The FDA has announced its highest-level recall for Impella heart pumps after 129 reports of serious injuries, including 49 deaths.
The alert includes warnings about the risk of deadly heart perforations “due to operator handling.”
The problem is that during operations to insert the Impella device into the patient’s heart, doctors can accidentally cut through the wall of the heart and puncture their left ventricle, which is the main pumping chamber of the heart.
According to the FDA warning:
“The use of the affected Impella pumps may cause serious adverse health consequences, including left ventricle perforation or free wall rupture, hypertension, lack of blood flow, and death.”

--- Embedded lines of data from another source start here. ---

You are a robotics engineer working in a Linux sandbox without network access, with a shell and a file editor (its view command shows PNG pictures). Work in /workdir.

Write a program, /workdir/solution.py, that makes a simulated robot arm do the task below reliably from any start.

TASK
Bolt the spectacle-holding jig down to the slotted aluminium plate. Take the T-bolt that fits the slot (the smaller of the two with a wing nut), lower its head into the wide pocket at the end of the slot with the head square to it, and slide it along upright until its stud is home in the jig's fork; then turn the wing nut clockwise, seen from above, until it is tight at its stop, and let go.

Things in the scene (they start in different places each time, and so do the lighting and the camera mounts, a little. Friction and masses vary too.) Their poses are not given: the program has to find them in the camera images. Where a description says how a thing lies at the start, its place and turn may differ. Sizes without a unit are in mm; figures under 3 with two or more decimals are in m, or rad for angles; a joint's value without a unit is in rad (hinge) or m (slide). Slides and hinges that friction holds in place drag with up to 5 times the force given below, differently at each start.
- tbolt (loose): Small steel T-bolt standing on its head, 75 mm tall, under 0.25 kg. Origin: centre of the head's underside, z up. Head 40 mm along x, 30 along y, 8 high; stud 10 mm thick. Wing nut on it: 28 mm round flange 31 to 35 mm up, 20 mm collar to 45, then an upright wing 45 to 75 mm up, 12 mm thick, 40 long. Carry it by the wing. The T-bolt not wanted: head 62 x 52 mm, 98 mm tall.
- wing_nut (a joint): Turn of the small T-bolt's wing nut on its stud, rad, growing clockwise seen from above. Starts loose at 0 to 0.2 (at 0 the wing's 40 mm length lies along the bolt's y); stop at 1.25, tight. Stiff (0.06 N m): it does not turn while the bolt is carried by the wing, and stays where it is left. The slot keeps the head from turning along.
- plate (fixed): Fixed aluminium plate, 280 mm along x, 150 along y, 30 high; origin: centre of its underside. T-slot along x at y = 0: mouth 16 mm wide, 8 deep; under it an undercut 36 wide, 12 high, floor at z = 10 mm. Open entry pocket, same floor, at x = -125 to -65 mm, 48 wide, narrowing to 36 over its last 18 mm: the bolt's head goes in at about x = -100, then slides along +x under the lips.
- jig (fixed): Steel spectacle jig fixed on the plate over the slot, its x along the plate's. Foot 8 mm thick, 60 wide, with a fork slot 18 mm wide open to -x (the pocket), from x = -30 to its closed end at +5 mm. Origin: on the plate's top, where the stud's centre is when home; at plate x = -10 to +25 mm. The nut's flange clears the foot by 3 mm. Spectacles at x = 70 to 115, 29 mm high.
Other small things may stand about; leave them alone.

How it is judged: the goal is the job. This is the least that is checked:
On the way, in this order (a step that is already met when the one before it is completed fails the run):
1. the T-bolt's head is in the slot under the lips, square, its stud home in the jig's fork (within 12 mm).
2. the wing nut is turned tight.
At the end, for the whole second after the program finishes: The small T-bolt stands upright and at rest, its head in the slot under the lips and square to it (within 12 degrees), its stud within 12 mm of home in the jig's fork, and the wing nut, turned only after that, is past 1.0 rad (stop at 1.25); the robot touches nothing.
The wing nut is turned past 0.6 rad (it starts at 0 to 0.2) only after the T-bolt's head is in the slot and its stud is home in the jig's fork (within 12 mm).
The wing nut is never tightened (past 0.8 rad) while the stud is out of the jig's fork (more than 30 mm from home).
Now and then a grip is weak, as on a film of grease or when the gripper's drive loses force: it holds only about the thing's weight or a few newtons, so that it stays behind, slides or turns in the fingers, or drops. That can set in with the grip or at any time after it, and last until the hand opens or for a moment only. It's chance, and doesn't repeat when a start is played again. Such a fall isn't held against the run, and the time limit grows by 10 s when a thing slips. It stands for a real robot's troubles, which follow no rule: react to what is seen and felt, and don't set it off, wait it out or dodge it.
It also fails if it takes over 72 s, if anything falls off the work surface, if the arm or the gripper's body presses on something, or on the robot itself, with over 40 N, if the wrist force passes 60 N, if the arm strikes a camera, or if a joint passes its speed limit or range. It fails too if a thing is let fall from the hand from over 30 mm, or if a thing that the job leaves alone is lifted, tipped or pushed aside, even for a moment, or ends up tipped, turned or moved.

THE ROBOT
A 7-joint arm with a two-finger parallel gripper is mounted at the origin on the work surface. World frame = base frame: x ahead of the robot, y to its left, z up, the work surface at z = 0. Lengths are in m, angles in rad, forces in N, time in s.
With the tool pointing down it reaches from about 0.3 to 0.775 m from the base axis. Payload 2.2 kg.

The recall involves Impella left-sided heart pumps, which are used to temporarily pump blood and keep patients alive after a heart attack, during open heart surgery, or when the heart is not functioning well.
The Impella device looks like a flexible straw that is threaded through the major blood vessels of the heart and into the left ventricle, where it helps move blood out of the heart and into the body.
The recall was announced by Abiomed, which is a part of Johnson & Johnson MedTech.
The company first disclosed the risk of heart perforation in October 2021, when Abiomed sent physicians a technical bulletin.
This information was not shared with the FDA, in violation of federal laws regarding safety reporting, according to a warning letter the FDA sent to Abiomed in September 2023.
Abiomed sent doctors an Urgent Medical Device Correction letter in December 2023, urging customers to adhere to new and revised warnings. The warnings involve more than 66,000 devices that were distributed in the U.S. between October 2021 and October 2023.